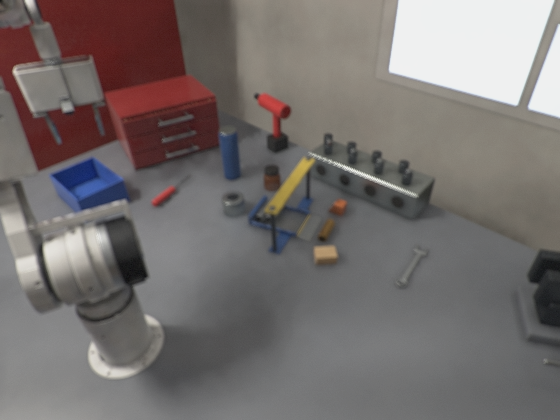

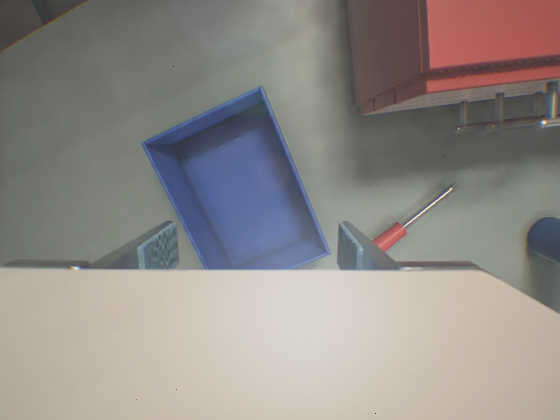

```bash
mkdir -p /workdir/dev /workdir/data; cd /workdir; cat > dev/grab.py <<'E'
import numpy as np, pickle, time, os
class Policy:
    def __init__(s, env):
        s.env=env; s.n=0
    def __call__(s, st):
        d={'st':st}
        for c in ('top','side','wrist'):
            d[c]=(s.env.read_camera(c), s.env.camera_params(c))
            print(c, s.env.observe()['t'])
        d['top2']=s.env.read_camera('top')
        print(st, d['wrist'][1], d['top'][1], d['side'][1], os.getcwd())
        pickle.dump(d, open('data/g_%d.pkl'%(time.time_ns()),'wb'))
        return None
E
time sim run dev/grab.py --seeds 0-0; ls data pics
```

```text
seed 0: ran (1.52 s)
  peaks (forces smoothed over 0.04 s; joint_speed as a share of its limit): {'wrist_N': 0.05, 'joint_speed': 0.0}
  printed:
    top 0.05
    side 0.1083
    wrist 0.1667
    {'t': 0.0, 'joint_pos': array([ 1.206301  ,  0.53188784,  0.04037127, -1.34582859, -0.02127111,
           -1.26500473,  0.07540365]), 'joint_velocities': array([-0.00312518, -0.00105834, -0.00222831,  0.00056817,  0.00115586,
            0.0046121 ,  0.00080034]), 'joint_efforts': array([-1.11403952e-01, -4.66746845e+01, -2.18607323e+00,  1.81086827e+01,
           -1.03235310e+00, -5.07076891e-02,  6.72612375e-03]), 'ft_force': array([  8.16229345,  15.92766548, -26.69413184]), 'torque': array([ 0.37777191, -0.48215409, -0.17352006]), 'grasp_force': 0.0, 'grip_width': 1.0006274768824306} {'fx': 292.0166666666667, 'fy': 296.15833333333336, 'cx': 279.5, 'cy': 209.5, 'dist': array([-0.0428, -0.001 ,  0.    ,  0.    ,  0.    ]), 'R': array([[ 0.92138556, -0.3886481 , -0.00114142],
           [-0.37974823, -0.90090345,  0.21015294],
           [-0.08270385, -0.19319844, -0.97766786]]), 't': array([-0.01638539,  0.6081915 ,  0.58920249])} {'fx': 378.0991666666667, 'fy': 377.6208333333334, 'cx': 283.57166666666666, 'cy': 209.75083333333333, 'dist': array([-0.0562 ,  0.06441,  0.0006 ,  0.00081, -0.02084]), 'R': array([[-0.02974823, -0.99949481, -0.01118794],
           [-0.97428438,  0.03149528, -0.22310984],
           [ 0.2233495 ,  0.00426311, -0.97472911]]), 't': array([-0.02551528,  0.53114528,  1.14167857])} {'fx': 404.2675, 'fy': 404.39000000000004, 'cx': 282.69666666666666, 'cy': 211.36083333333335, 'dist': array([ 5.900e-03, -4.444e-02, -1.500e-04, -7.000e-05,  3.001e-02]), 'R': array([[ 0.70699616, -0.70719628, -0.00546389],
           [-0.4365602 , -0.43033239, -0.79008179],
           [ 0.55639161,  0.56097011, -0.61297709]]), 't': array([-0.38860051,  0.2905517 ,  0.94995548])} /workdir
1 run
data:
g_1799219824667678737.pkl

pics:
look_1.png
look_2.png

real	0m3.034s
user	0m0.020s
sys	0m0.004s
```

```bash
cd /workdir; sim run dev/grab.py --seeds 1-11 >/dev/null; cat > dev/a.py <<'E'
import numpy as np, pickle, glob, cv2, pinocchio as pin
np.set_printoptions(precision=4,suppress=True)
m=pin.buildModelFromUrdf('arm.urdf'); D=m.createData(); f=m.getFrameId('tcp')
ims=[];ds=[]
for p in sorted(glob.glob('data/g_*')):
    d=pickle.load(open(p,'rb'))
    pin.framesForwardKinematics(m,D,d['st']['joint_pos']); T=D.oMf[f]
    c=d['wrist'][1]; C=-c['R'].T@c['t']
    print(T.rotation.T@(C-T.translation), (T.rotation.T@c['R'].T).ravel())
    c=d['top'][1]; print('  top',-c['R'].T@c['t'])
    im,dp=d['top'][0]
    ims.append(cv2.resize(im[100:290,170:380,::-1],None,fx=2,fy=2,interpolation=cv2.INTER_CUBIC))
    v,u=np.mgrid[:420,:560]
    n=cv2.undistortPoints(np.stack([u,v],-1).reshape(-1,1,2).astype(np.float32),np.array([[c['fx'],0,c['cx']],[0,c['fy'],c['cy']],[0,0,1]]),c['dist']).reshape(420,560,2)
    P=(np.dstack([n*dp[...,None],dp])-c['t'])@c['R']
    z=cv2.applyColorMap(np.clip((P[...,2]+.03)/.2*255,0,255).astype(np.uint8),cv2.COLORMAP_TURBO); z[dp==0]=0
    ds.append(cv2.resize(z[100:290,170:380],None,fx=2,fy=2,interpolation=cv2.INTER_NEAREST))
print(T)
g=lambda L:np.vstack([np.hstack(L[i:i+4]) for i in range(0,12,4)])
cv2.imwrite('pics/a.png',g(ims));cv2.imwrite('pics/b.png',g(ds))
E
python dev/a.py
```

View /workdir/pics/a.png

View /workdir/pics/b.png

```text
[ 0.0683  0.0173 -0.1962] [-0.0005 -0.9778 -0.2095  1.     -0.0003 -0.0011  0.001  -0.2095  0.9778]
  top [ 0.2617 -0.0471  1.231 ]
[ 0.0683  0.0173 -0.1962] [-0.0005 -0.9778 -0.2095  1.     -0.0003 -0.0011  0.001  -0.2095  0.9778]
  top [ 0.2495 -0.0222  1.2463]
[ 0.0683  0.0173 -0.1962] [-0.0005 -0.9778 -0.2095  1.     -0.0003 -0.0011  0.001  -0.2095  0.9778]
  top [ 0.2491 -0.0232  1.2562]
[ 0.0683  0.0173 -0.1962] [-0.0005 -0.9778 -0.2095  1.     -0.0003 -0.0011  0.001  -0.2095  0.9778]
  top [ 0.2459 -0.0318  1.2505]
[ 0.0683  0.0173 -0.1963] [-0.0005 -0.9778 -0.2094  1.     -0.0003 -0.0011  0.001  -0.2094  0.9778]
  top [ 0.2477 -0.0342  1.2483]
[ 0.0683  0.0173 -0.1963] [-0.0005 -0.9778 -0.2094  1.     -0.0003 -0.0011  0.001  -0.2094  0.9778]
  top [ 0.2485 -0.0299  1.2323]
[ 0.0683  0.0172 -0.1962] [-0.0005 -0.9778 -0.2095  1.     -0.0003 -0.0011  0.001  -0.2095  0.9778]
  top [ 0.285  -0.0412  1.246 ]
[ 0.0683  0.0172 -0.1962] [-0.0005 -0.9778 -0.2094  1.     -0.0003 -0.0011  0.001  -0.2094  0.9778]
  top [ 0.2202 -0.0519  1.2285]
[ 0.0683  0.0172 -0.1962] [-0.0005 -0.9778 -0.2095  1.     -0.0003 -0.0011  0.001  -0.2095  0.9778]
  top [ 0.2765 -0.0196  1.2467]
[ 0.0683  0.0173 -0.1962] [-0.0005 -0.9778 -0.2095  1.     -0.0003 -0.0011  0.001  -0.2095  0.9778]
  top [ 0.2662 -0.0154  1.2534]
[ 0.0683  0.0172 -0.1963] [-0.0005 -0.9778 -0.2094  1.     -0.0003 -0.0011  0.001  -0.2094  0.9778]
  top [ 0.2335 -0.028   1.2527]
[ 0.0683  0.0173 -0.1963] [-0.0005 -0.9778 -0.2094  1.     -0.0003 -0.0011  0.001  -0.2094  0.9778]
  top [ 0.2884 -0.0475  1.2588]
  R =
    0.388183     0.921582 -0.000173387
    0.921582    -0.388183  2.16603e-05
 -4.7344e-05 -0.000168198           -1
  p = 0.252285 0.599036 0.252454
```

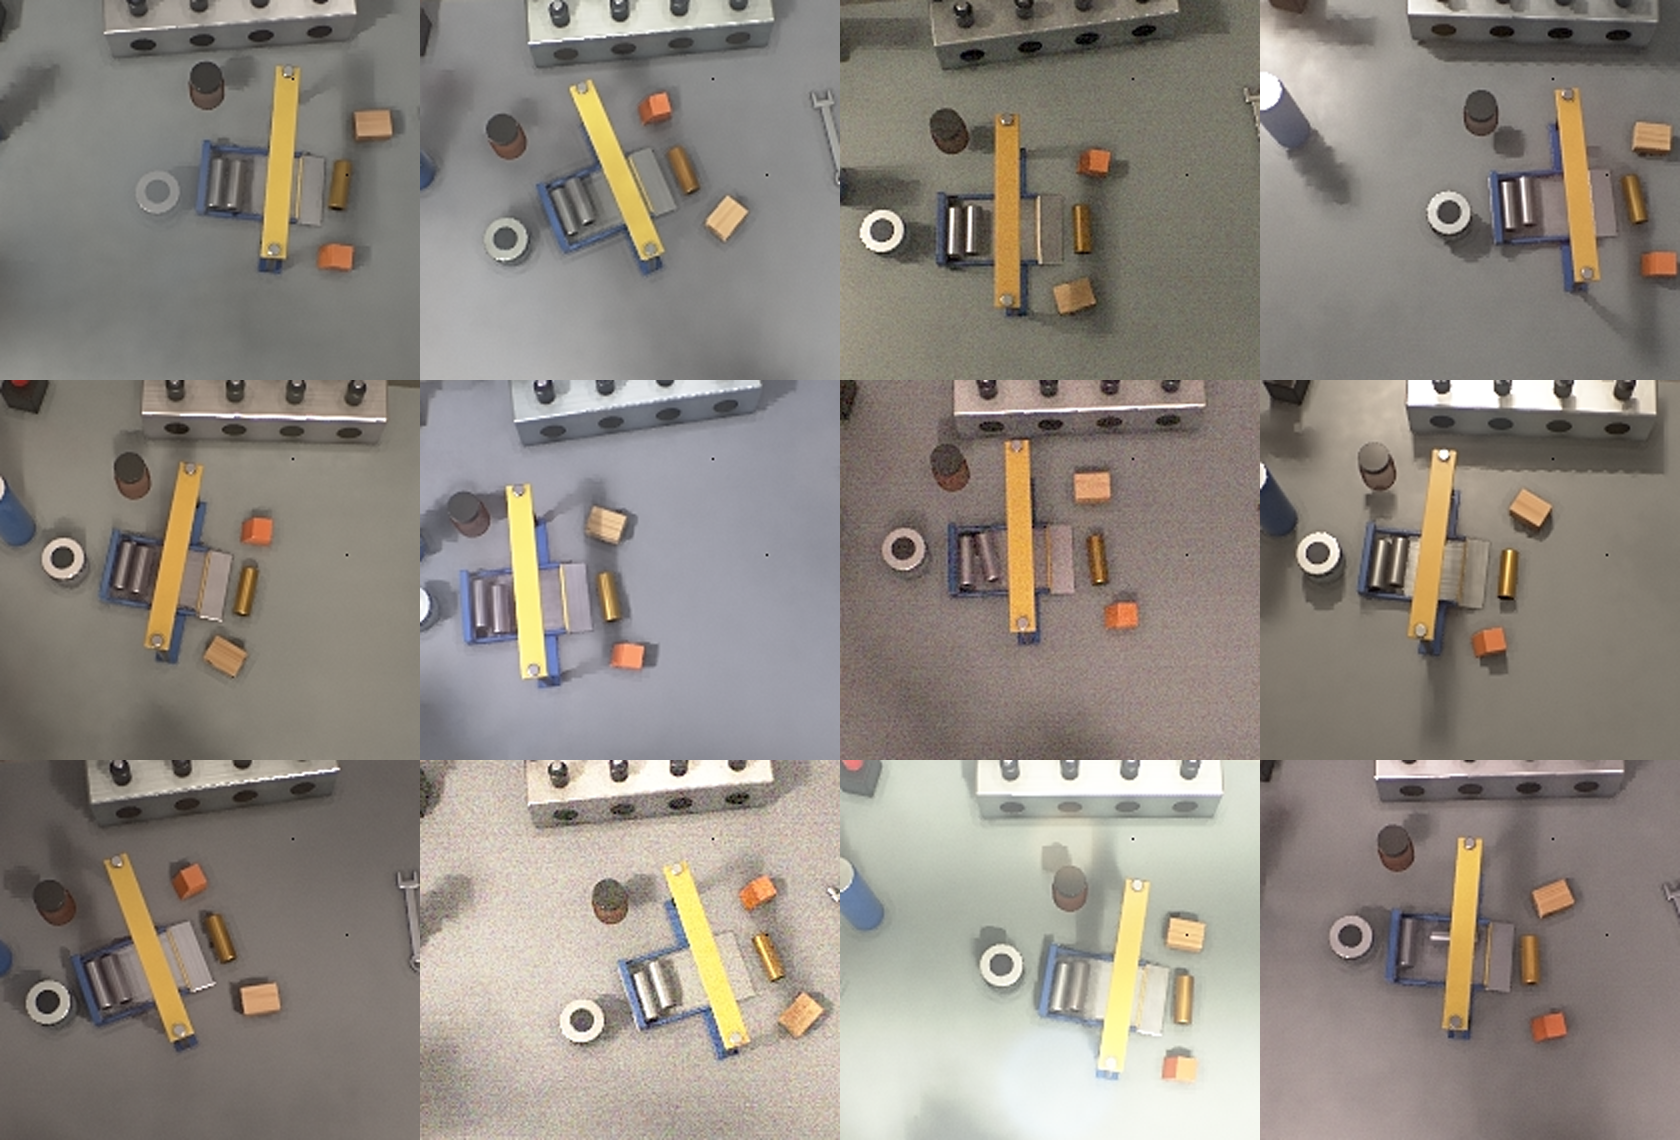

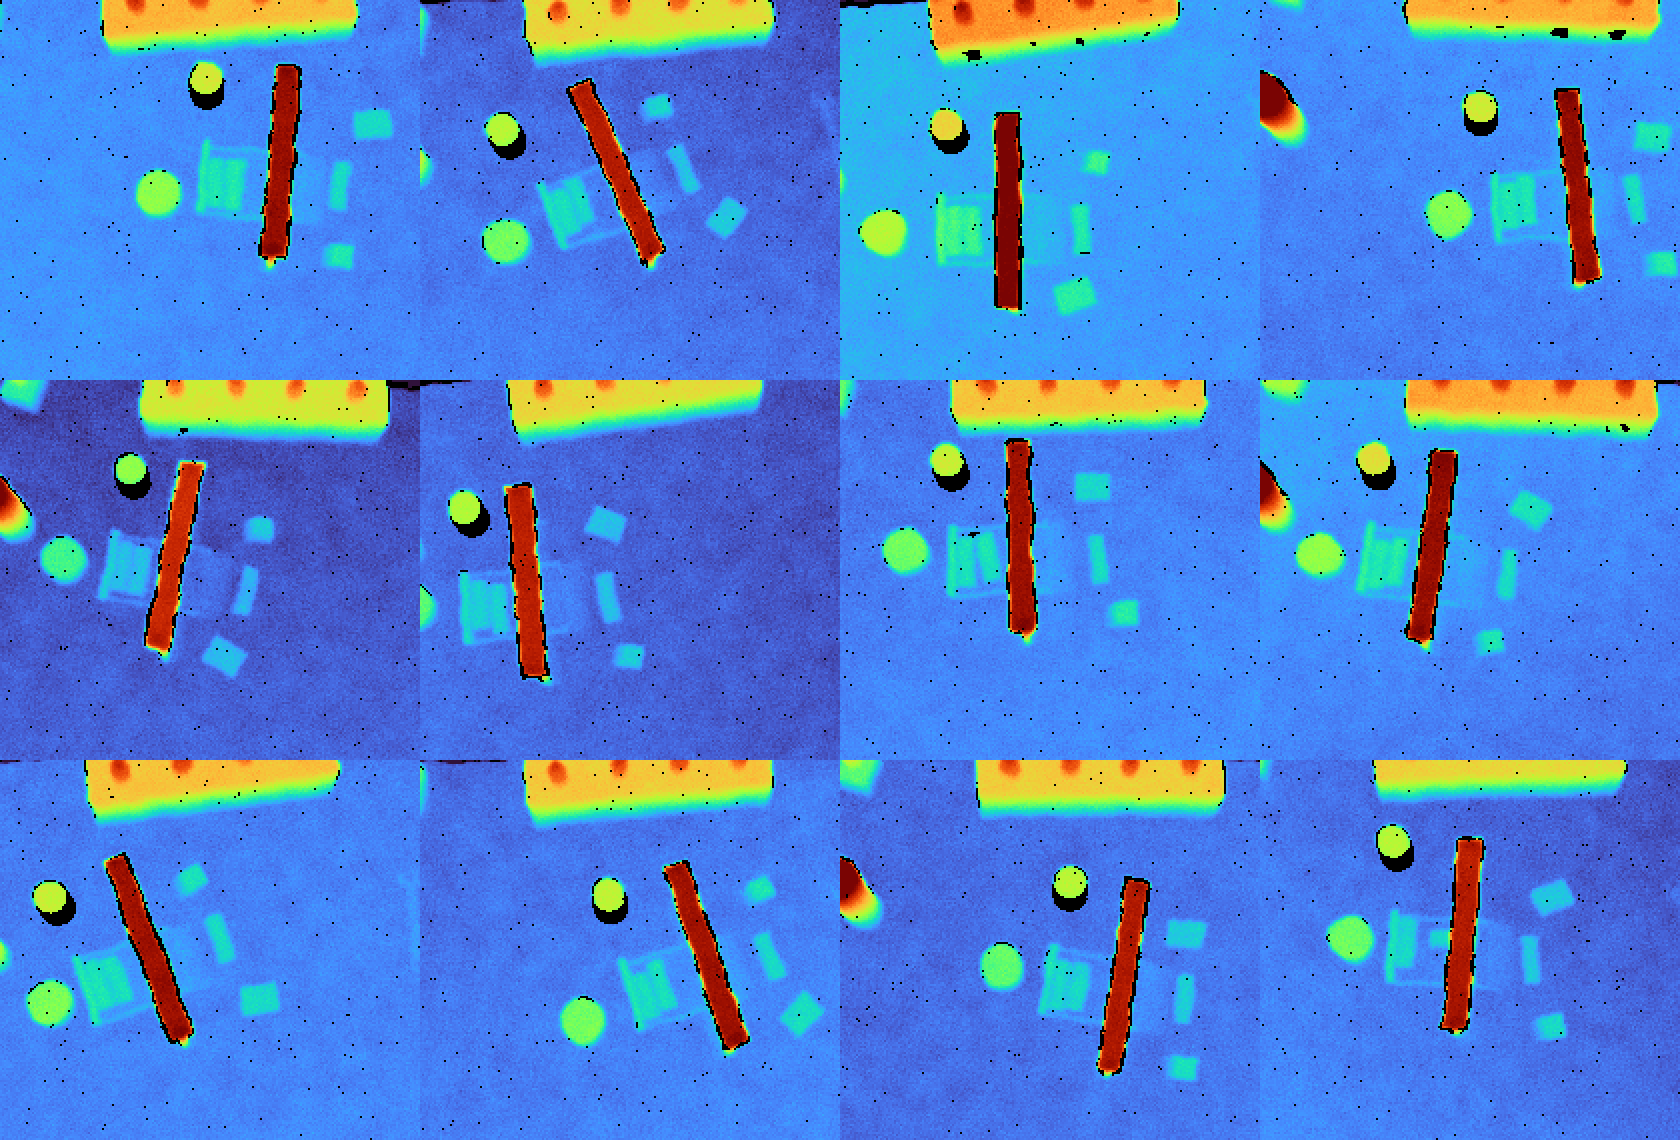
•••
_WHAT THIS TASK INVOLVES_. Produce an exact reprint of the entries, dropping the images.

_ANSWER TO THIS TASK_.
```bash
mkdir -p /workdir/dev /workdir/data; cd /workdir; cat > dev/grab.py <<'E'
import numpy as np, pickle, time, os
class Policy:
    def __init__(s, env):
        s.env=env; s.n=0
    def __call__(s, st):
        d={'st':st}
        for c in ('top','side','wrist'):
            d[c]=(s.env.read_camera(c), s.env.camera_params(c))
            print(c, s.env.observe()['t'])
        d['top2']=s.env.read_camera('top')
        print(st, d['wrist'][1], d['top'][1], d['side'][1], os.getcwd())
        pickle.dump(d, open('data/g_%d.pkl'%(time.time_ns()),'wb'))
        return None
E
time sim run dev/grab.py --seeds 0-0; ls data pics
```

```text
seed 0: ran (1.52 s)
  peaks (forces smoothed over 0.04 s; joint_speed as a share of its limit): {'wrist_N': 0.05, 'joint_speed': 0.0}
  printed:
    top 0.05
    side 0.1083
    wrist 0.1667
    {'t': 0.0, 'joint_pos': array([ 1.206301  ,  0.53188784,  0.04037127, -1.34582859, -0.02127111,
           -1.26500473,  0.07540365]), 'joint_velocities': array([-0.00312518, -0.00105834, -0.00222831,  0.00056817,  0.00115586,
            0.0046121 ,  0.00080034]), 'joint_efforts': array([-1.11403952e-01, -4.66746845e+01, -2.18607323e+00,  1.81086827e+01,
           -1.03235310e+00, -5.07076891e-02,  6.72612375e-03]), 'ft_force': array([  8.16229345,  15.92766548, -26.69413184]), 'torque': array([ 0.37777191, -0.48215409, -0.17352006]), 'grasp_force': 0.0, 'grip_width': 1.0006274768824306} {'fx': 292.0166666666667, 'fy': 296.15833333333336, 'cx': 279.5, 'cy': 209.5, 'dist': array([-0.0428, -0.001 ,  0.    ,  0.    ,  0.    ]), 'R': array([[ 0.92138556, -0.3886481 , -0.00114142],
           [-0.37974823, -0.90090345,  0.21015294],
           [-0.08270385, -0.19319844, -0.97766786]]), 't': array([-0.01638539,  0.6081915 ,  0.58920249])} {'fx': 378.0991666666667, 'fy': 377.6208333333334, 'cx': 283.57166666666666, 'cy': 209.75083333333333, 'dist': array([-0.0562 ,  0.06441,  0.0006 ,  0.00081, -0.02084]), 'R': array([[-0.02974823, -0.99949481, -0.01118794],
           [-0.97428438,  0.03149528, -0.22310984],
           [ 0.2233495 ,  0.00426311, -0.97472911]]), 't': array([-0.02551528,  0.53114528,  1.14167857])} {'fx': 404.2675, 'fy': 404.39000000000004, 'cx': 282.69666666666666, 'cy': 211.36083333333335, 'dist': array([ 5.900e-03, -4.444e-02, -1.500e-04, -7.000e-05,  3.001e-02]), 'R': array([[ 0.70699616, -0.70719628, -0.00546389],
           [-0.4365602 , -0.43033239, -0.79008179],
           [ 0.55639161,  0.56097011, -0.61297709]]), 't': array([-0.38860051,  0.2905517 ,  0.94995548])} /workdir
1 run
data:
g_1799219824667678737.pkl

pics:
look_1.png
look_2.png

real	0m3.034s
user	0m0.020s
sys	0m0.004s
```

```bash
cd /workdir; sim run dev/grab.py --seeds 1-11 >/dev/null; cat > dev/a.py <<'E'
import numpy as np, pickle, glob, cv2, pinocchio as pin
np.set_printoptions(precision=4,suppress=True)
m=pin.buildModelFromUrdf('arm.urdf'); D=m.createData(); f=m.getFrameId('tcp')
ims=[];ds=[]
for p in sorted(glob.glob('data/g_*')):
    d=pickle.load(open(p,'rb'))
    pin.framesForwardKinematics(m,D,d['st']['joint_pos']); T=D.oMf[f]
    c=d['wrist'][1]; C=-c['R'].T@c['t']
    print(T.rotation.T@(C-T.translation), (T.rotation.T@c['R'].T).ravel())
    c=d['top'][1]; print('  top',-c['R'].T@c['t'])
    im,dp=d['top'][0]
    ims.append(cv2.resize(im[100:290,170:380,::-1],None,fx=2,fy=2,interpolation=cv2.INTER_CUBIC))
    v,u=np.mgrid[:420,:560]
    n=cv2.undistortPoints(np.stack([u,v],-1).reshape(-1,1,2).astype(np.float32),np.array([[c['fx'],0,c['cx']],[0,c['fy'],c['cy']],[0,0,1]]),c['dist']).reshape(420,560,2)
    P=(np.dstack([n*dp[...,None],dp])-c['t'])@c['R']
    z=cv2.applyColorMap(np.clip((P[...,2]+.03)/.2*255,0,255).astype(np.uint8),cv2.COLORMAP_TURBO); z[dp==0]=0
    ds.append(cv2.resize(z[100:290,170:380],None,fx=2,fy=2,interpolation=cv2.INTER_NEAREST))
print(T)
g=lambda L:np.vstack([np.hstack(L[i:i+4]) for i in range(0,12,4)])
cv2.imwrite('pics/a.png',g(ims));cv2.imwrite('pics/b.png',g(ds))
E
python dev/a.py
```

View /workdir/pics/a.png

View /workdir/pics/b.png

```text
[ 0.0683  0.0173 -0.1962] [-0.0005 -0.9778 -0.2095  1.     -0.0003 -0.0011  0.001  -0.2095  0.9778]
  top [ 0.2617 -0.0471  1.231 ]
[ 0.0683  0.0173 -0.1962] [-0.0005 -0.9778 -0.2095  1.     -0.0003 -0.0011  0.001  -0.2095  0.9778]
  top [ 0.2495 -0.0222  1.2463]
[ 0.0683  0.0173 -0.1962] [-0.0005 -0.9778 -0.2095  1.     -0.0003 -0.0011  0.001  -0.2095  0.9778]
  top [ 0.2491 -0.0232  1.2562]
[ 0.0683  0.0173 -0.1962] [-0.0005 -0.9778 -0.2095  1.     -0.0003 -0.0011  0.001  -0.2095  0.9778]
  top [ 0.2459 -0.0318  1.2505]
[ 0.0683  0.0173 -0.1963] [-0.0005 -0.9778 -0.2094  1.     -0.0003 -0.0011  0.001  -0.2094  0.9778]
  top [ 0.2477 -0.0342  1.2483]
[ 0.0683  0.0173 -0.1963] [-0.0005 -0.9778 -0.2094  1.     -0.0003 -0.0011  0.001  -0.2094  0.9778]
  top [ 0.2485 -0.0299  1.2323]
[ 0.0683  0.0172 -0.1962] [-0.0005 -0.9778 -0.2095  1.     -0.0003 -0.0011  0.001  -0.2095  0.9778]
  top [ 0.285  -0.0412  1.246 ]
[ 0.0683  0.0172 -0.1962] [-0.0005 -0.9778 -0.2094  1.     -0.0003 -0.0011  0.001  -0.2094  0.9778]
  top [ 0.2202 -0.0519  1.2285]
[ 0.0683  0.0172 -0.1962] [-0.0005 -0.9778 -0.2095  1.     -0.0003 -0.0011  0.001  -0.2095  0.9778]
  top [ 0.2765 -0.0196  1.2467]
[ 0.0683  0.0173 -0.1962] [-0.0005 -0.9778 -0.2095  1.     -0.0003 -0.0011  0.001  -0.2095  0.9778]
  top [ 0.2662 -0.0154  1.2534]
[ 0.0683  0.0172 -0.1963] [-0.0005 -0.9778 -0.2094  1.     -0.0003 -0.0011  0.001  -0.2094  0.9778]
  top [ 0.2335 -0.028   1.2527]
[ 0.0683  0.0173 -0.1963] [-0.0005 -0.9778 -0.2094  1.     -0.0003 -0.0011  0.001  -0.2094  0.9778]
  top [ 0.2884 -0.0475  1.2588]
  R =
    0.388183     0.921582 -0.000173387
    0.921582    -0.388183  2.16603e-05
 -4.7344e-05 -0.000168198           -1
  p = 0.252285 0.599036 0.252454
```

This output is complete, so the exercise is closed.